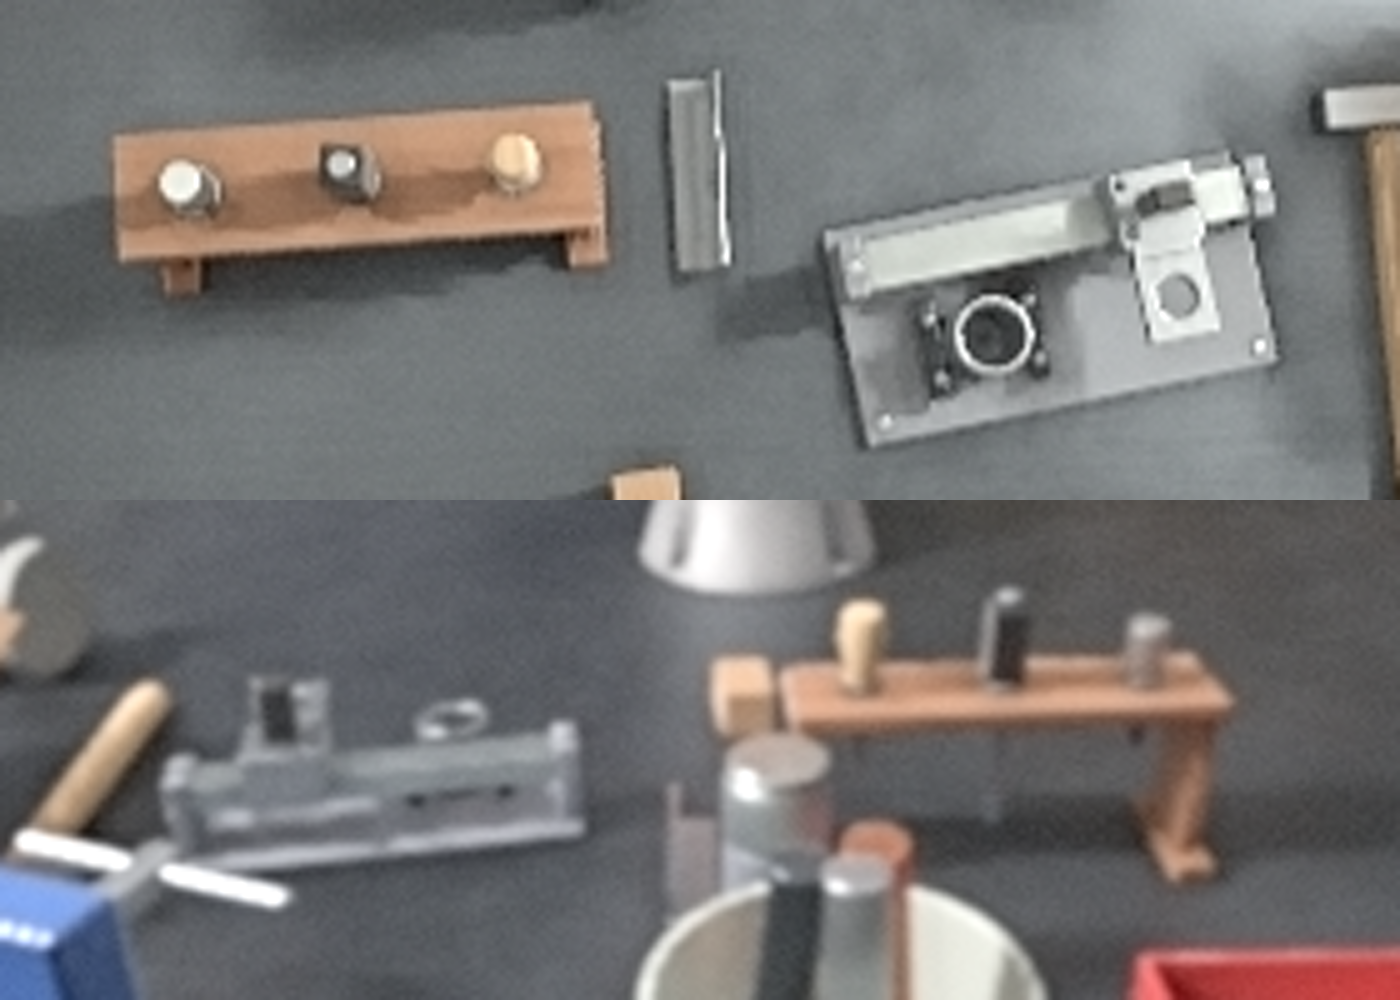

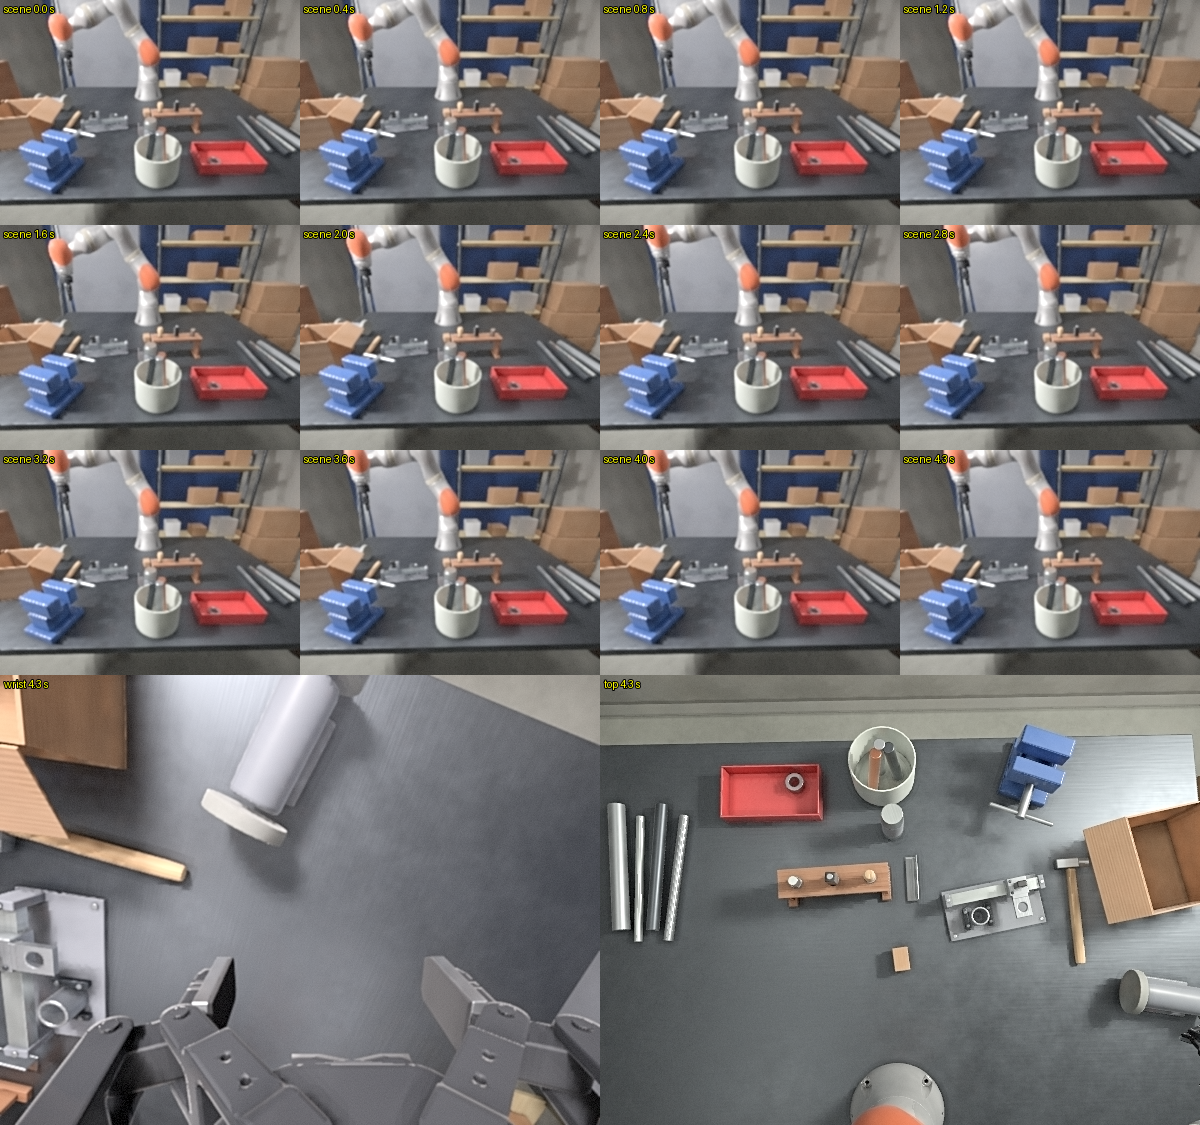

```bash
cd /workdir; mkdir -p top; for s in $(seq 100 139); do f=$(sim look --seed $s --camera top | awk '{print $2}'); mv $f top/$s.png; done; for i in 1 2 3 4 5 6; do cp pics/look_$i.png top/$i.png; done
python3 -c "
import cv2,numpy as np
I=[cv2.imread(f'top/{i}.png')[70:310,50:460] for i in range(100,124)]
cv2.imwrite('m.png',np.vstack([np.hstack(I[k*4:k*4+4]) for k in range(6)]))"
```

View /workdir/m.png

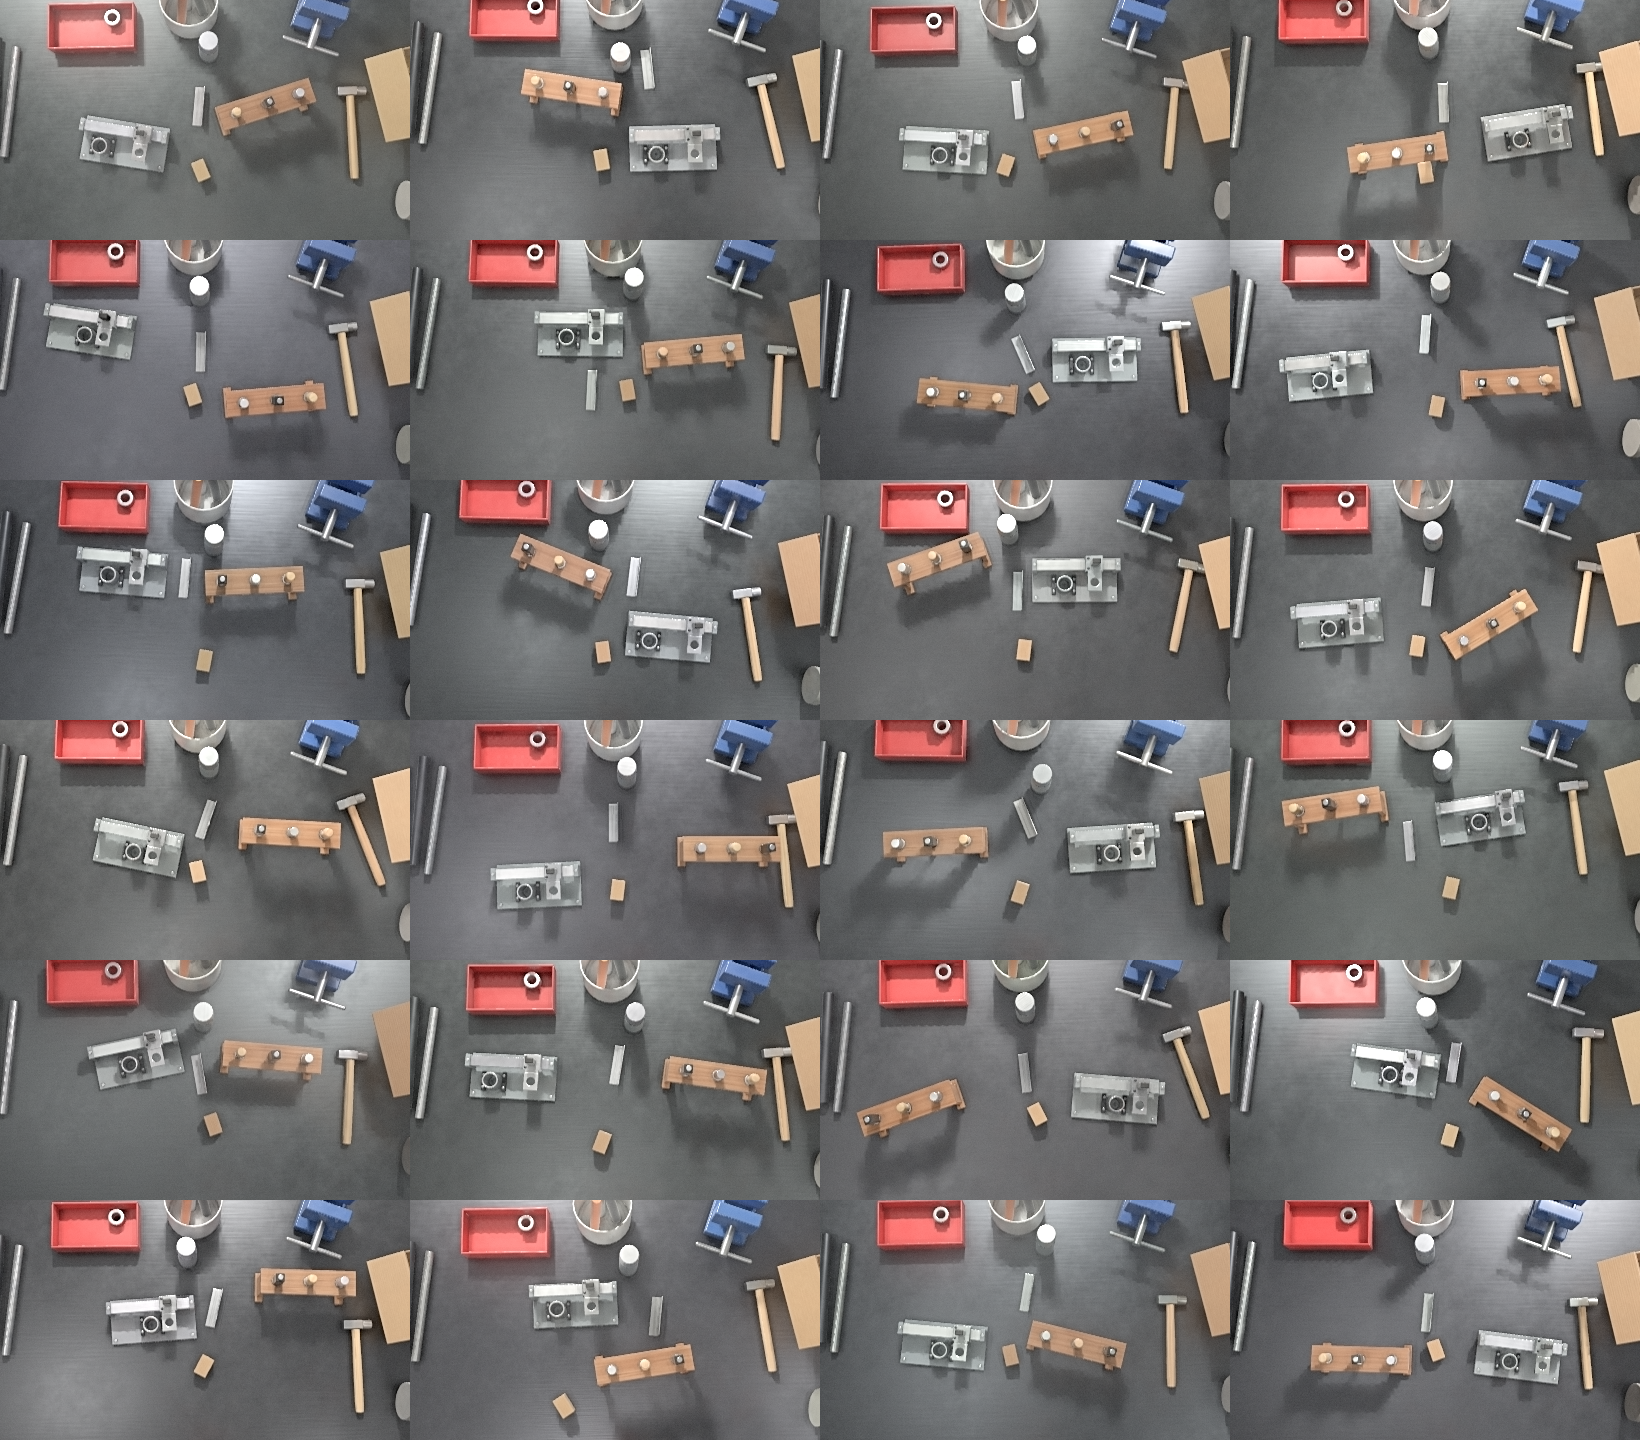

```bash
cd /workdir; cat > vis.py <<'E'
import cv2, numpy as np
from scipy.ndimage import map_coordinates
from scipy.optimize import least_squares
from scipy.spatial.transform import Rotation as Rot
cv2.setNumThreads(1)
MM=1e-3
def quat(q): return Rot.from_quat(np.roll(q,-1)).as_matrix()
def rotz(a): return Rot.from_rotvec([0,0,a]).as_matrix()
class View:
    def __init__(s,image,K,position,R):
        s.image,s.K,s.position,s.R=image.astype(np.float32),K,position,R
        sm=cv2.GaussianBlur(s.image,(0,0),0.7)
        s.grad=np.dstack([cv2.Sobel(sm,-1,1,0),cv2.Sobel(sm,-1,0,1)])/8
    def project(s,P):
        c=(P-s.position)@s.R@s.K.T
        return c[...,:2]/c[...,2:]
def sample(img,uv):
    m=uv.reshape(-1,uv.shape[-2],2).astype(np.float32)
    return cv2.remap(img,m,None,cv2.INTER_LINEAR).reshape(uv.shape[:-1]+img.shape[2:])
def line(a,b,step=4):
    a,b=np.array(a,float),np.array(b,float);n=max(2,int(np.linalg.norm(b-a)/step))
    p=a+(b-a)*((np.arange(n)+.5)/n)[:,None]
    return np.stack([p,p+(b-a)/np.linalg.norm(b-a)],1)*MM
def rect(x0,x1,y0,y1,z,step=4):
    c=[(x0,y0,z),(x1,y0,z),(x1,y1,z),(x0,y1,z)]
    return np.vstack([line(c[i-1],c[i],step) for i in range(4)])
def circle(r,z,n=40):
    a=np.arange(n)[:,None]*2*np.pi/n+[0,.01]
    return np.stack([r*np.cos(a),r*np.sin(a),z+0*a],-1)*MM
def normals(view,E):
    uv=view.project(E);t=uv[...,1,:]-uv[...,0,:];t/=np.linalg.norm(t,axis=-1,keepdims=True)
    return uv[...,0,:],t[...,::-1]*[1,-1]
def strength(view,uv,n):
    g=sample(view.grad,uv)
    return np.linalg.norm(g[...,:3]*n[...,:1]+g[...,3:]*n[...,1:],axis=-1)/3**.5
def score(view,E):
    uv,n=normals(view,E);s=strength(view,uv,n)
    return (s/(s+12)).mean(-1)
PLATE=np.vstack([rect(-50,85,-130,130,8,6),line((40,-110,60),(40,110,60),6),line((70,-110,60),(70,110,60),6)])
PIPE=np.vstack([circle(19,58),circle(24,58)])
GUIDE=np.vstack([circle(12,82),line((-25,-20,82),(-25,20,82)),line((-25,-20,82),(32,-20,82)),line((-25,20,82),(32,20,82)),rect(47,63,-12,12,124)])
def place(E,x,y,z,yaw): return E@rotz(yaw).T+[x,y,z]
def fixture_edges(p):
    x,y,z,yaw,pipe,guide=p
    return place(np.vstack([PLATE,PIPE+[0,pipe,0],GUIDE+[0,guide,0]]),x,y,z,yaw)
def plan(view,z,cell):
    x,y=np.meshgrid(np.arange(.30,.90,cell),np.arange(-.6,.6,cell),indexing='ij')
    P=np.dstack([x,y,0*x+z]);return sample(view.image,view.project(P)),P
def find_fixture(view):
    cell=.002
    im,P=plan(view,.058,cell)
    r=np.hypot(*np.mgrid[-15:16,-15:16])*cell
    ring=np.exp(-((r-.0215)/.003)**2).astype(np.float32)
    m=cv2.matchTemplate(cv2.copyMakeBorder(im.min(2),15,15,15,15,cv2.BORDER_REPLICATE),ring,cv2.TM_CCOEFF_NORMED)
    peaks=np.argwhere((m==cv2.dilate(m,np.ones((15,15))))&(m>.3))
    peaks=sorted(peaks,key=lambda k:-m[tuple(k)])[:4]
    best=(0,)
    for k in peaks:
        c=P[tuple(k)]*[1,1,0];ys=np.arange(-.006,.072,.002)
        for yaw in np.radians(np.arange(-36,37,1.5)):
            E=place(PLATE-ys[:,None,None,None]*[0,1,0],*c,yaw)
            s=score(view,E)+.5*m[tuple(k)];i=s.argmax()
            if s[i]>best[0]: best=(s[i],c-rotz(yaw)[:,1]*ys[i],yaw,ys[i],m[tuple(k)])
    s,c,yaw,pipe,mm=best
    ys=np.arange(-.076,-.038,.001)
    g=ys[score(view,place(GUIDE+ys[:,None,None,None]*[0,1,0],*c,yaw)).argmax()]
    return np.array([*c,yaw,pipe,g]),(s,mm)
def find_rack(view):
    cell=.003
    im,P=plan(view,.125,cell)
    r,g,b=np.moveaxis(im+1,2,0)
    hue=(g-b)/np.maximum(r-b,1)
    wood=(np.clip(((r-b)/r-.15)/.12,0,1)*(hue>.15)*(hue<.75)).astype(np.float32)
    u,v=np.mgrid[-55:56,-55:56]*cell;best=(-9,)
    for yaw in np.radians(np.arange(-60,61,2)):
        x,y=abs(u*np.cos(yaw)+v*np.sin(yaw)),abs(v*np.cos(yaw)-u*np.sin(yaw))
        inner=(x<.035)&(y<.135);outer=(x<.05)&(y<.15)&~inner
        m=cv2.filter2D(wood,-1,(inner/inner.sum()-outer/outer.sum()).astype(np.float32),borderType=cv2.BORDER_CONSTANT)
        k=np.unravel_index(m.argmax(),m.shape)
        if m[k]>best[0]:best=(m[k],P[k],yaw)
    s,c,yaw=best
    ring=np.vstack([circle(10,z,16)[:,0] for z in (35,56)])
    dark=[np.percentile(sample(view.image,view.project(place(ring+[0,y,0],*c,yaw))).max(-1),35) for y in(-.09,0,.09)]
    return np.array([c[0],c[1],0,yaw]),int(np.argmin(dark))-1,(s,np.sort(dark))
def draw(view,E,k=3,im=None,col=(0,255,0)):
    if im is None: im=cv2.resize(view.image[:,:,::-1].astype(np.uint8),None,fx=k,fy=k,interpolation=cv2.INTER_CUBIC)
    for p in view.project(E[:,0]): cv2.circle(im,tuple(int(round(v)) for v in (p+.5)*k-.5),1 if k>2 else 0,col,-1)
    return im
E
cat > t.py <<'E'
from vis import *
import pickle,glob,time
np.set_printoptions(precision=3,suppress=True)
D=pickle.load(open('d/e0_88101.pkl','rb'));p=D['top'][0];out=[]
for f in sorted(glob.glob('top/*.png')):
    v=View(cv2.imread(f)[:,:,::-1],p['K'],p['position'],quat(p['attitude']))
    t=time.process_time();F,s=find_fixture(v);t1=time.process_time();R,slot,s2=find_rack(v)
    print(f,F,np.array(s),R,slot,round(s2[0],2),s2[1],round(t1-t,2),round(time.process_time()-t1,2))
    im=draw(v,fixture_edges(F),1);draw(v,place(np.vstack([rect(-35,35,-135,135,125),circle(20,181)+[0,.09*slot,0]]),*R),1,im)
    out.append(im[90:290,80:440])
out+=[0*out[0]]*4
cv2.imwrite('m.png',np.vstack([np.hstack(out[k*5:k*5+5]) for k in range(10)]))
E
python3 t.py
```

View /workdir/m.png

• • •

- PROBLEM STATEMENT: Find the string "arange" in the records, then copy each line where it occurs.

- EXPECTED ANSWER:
    p=a+(b-a)*((np.arange(n)+.5)/n)[:,None]
    a=np.arange(n)[:,None]*2*np.pi/n+[0,.01]
    x,y=np.meshgrid(np.arange(.30,.90,cell),np.arange(-.6,.6,cell),indexing='ij')
        c=P[tuple(k)]*[1,1,0];ys=np.arange(-.006,.072,.002)
        for yaw in np.radians(np.arange(-36,37,1.5)):
    ys=np.arange(-.076,-.038,.001)
    for yaw in np.radians(np.arange(-60,61,2)):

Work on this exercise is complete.